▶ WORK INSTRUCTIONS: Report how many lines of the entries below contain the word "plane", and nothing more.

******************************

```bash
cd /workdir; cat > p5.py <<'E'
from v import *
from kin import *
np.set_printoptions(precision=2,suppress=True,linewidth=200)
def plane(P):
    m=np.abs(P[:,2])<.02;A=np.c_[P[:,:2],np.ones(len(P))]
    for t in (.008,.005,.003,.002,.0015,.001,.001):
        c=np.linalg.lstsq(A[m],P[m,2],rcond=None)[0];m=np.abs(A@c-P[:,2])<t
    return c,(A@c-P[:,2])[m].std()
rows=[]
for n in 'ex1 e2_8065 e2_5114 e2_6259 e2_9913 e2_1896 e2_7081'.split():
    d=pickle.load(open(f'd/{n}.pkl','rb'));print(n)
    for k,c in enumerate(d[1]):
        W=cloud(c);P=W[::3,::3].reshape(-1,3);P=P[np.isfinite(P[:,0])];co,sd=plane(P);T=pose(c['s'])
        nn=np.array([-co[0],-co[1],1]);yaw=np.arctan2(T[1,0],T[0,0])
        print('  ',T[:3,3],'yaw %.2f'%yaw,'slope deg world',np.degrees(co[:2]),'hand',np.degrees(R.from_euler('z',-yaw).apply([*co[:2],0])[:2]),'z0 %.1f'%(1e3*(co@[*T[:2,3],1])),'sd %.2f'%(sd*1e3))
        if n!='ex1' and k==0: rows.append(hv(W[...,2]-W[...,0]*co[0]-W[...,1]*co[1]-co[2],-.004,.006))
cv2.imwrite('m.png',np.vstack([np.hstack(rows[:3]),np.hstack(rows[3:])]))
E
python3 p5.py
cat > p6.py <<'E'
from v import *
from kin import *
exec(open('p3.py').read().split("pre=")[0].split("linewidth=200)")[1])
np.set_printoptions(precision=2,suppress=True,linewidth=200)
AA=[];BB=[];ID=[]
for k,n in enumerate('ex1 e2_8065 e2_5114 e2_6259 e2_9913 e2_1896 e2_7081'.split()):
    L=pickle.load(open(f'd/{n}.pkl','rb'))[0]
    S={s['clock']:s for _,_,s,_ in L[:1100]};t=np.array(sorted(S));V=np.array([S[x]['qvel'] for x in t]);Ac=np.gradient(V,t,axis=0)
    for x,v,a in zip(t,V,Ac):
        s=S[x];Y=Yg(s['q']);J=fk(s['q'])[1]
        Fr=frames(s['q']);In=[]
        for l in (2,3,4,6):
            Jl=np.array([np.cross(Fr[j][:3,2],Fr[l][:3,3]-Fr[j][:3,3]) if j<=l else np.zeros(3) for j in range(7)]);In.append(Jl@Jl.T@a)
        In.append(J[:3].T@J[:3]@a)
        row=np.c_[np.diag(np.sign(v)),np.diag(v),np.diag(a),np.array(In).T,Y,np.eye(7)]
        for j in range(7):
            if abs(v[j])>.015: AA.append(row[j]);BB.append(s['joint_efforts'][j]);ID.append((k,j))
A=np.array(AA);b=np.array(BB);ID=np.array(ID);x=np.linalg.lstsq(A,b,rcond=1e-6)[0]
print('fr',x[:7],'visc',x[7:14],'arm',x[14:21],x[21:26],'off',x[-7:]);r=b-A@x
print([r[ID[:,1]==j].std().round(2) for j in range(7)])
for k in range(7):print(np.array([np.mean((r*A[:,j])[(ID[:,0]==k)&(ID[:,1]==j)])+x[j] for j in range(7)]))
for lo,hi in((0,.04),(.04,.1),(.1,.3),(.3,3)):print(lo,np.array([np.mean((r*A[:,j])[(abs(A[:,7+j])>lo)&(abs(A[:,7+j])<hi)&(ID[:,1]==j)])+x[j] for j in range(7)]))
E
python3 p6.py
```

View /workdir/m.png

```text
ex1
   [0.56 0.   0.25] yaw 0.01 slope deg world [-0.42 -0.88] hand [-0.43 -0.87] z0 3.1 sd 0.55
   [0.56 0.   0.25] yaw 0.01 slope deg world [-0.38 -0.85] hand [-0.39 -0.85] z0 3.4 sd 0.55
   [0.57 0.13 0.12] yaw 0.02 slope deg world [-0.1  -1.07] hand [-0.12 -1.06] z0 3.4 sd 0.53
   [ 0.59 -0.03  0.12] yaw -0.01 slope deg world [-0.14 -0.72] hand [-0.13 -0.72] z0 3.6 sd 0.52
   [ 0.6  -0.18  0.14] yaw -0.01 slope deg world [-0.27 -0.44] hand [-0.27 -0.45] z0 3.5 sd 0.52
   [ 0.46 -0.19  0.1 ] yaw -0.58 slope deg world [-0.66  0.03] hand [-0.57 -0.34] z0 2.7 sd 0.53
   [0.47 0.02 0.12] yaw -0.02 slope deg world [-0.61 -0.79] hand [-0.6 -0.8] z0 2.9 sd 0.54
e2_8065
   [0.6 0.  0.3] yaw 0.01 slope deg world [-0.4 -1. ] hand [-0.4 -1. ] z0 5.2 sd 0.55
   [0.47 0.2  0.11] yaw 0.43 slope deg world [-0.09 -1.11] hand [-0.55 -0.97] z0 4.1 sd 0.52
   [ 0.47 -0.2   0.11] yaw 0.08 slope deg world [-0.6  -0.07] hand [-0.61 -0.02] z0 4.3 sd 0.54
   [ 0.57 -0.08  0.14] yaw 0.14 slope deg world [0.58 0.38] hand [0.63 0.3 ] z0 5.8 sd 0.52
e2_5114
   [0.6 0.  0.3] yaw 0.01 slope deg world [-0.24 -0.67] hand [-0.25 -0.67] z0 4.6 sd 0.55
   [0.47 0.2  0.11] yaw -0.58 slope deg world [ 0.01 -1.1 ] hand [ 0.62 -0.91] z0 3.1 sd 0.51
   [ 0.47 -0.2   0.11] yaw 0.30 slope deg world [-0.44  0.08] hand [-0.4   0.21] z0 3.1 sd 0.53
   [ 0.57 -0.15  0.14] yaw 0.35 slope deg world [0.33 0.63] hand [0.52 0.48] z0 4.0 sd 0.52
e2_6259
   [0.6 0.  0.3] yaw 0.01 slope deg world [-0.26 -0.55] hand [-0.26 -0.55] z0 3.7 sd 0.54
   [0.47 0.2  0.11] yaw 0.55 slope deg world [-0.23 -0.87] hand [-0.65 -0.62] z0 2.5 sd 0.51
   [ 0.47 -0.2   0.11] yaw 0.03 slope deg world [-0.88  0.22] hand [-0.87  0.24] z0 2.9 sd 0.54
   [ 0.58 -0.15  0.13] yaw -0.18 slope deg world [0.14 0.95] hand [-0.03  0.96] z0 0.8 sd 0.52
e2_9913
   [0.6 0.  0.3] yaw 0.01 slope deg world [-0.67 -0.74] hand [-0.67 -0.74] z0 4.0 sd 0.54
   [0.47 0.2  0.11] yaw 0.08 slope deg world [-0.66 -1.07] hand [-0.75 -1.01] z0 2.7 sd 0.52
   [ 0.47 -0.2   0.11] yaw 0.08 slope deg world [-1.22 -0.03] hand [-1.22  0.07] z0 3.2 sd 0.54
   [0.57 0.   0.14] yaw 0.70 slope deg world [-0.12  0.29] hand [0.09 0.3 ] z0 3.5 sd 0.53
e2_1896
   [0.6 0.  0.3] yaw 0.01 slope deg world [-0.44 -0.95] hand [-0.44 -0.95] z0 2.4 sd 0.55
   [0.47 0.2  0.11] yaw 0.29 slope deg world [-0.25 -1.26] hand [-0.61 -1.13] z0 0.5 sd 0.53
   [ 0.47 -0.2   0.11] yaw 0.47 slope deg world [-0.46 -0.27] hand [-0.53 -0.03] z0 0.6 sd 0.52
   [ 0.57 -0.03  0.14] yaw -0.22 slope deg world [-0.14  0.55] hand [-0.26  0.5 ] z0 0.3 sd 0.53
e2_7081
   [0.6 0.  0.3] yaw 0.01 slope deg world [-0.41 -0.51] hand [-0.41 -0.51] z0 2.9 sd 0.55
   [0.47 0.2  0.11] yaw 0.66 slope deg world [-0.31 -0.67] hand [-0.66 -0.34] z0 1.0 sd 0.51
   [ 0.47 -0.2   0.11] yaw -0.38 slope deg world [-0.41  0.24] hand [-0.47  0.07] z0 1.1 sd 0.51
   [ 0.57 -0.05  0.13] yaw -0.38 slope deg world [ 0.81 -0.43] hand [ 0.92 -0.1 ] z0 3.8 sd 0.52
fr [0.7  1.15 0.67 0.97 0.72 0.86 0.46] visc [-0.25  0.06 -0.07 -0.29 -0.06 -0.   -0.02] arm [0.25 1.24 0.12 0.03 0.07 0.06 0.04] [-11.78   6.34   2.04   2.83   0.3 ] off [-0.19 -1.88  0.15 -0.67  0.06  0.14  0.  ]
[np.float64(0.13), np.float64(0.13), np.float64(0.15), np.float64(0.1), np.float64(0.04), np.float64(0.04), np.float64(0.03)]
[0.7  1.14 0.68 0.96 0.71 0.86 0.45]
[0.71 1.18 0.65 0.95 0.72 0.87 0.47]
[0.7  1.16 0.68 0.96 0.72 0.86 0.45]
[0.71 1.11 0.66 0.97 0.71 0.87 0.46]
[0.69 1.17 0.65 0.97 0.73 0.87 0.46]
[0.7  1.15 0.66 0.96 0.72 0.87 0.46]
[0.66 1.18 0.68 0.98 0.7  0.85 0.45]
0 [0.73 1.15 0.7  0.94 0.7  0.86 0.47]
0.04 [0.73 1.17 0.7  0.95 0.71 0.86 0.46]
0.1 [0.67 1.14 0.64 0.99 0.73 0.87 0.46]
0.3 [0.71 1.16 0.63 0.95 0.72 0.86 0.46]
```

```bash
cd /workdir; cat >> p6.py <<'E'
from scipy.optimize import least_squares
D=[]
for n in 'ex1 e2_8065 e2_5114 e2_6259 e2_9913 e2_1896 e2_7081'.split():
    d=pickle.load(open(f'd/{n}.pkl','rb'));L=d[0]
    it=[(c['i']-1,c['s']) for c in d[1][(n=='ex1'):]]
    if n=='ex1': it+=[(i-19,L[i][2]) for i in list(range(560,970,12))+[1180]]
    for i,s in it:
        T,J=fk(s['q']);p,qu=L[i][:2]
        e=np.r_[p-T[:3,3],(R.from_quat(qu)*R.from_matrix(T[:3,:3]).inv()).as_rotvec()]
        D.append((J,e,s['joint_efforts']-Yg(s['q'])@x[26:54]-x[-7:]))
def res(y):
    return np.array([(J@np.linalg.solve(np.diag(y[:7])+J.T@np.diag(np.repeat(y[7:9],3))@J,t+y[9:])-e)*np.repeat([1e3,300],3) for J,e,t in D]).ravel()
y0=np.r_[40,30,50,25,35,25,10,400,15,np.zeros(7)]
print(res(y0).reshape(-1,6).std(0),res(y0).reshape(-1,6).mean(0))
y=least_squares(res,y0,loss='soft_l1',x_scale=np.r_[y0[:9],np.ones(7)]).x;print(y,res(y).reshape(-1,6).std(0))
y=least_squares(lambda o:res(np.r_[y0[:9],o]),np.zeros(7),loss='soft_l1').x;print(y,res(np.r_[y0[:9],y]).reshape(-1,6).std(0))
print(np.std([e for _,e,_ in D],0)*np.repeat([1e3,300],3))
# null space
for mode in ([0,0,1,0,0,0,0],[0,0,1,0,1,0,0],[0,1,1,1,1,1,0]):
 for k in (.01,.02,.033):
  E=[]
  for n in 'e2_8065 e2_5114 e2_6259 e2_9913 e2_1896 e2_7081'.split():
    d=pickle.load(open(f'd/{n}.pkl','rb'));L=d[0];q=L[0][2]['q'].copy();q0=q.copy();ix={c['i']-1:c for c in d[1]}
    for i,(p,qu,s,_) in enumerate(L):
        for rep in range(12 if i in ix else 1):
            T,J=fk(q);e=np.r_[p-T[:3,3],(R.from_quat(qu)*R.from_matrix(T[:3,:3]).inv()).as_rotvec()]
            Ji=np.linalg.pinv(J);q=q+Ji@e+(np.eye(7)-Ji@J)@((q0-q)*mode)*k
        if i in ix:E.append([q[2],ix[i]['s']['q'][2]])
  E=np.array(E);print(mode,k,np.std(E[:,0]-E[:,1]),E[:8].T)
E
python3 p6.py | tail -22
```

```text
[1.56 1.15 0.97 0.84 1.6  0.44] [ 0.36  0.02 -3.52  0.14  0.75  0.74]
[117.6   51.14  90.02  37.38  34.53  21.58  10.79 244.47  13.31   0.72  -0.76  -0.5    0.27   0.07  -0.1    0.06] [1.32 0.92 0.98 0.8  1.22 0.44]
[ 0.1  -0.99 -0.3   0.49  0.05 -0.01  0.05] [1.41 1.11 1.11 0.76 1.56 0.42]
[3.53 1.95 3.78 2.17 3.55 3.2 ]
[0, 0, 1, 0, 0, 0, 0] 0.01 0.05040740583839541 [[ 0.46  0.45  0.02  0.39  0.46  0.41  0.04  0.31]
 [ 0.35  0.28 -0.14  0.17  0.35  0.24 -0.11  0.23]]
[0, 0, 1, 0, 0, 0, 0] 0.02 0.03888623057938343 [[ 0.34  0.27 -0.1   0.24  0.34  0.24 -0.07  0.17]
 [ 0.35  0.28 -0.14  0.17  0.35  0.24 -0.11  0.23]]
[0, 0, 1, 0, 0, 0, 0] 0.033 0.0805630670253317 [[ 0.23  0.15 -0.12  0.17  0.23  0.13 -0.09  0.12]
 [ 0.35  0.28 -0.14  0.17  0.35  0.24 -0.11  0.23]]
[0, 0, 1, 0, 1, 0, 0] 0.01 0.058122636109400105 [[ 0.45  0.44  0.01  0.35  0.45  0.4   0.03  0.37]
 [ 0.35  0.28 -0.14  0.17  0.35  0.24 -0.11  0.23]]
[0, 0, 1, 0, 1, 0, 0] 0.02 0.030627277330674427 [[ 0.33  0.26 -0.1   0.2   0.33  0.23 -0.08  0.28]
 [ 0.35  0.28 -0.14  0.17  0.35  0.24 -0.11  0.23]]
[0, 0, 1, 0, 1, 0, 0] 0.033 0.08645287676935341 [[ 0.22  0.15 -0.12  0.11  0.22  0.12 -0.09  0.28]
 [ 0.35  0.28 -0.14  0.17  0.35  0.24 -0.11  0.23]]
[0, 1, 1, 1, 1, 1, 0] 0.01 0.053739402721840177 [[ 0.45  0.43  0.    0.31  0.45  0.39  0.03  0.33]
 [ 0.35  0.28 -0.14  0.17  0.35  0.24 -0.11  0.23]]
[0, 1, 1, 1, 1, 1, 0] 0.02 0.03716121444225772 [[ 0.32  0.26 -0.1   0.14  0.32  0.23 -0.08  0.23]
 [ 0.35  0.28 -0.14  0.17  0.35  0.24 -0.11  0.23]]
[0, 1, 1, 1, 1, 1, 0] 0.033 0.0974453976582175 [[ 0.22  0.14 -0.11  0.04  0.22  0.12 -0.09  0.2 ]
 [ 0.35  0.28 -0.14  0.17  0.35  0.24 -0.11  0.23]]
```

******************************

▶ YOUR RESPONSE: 2